Make new friends but keep the old
Friends forever? Gotta work at it. You may have been joined at the hip since childhood or college, but don't fall into the trap of taking longtime friends for granted. Sadly, it's easy to do with the hectic lives we all lead. "I think it's smart to plan not to," says Debra White Smith, a Texas-based speaker, radio personality and author of Friends For Keeps: Building Relationships That Last a Lifetime (Beacon Hill Press, .99). "Ask yourself, 'Who in my life do I value?' Maybe you haven't connected in a while, but you have really fond memories. Set aside one day a month to call or send a card or e-mail." Even if you're a communication-challenged friend (the one who can't stand chatting on the phone after work or hates answering e-mail), you can do better. If your long-winded old bud phones at a time when you can't talk, send a text message back at least acknowledging the call. The author of 44 published nonfiction and Christian fiction books, White Smith offers this advice: "Make a list of what you consider a 'golden friend,' somebody who's a cut above, true blue, all the way there for you. Then live that list in giving to others. You'll find it's reciprocated."
Tap into a higher power
You may not be a regular at anyone's church, synagogue, temple or mosque, but that doesn't mean you aren't longing for a relationship with a power larger than yourself. Jean L. Kristeller, psychology professor and director of the Center for the Study of Health, Religion and Spirituality at Indiana State University, says "spiritual intelligence" seems to be a fundamental part of a person's makeup. ... Regardless of how we understand it, there seems to be in every culture [and] every community a pull toward finding what this means." For those who belong to a defined faith, that might express itself in prayer. For others, perhaps contemplative silence or meditation. Why does a connection with something or someone we can't see matter? "We can identify with a relationship to something outside of ourselves as something to learn from and cultivate experiences of compassion and empathy, and moving out of our own self-preoccupation," Kristeller says."It's very strong, very powerful and very important."
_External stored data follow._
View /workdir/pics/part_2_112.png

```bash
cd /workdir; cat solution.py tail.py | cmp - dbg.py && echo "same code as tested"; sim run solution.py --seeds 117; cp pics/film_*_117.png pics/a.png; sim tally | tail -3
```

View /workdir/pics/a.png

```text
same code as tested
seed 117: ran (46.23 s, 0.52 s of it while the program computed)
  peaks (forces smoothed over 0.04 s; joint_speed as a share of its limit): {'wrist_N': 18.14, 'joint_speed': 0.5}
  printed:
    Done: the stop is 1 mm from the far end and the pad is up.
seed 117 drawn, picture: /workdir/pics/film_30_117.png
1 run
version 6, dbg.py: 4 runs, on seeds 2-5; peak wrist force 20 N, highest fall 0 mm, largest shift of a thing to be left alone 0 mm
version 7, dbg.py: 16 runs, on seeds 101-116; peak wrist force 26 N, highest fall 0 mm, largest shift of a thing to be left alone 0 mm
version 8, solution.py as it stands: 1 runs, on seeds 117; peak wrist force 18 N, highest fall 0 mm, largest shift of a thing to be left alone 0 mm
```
Get real about relationships
Some people spend so much time "interacting" with a computer, cell phone or their car that they seem to have a relationship with these objects. The same is often true with pets. Yes, these tools and furry friends enhance our lives and, at times, fuel our emotions. But these are not real relationships. They can't take you to the emergency room and they won't be at your wake. They cannot sustain you. Incidental relationships -- personal trainer, hairdresser, therapist, banker, colleagues - fill our days and our calendars. But rarely our hearts. A true friend -- an authentic bond -- is a gift. Treasure every one! If circumstances find you temporarily friendless or missing friends far away, make new friends by extending invitations and expanding your circles. All best friends were strangers at some point. Today's acquaintance may be tomorrow's best friend!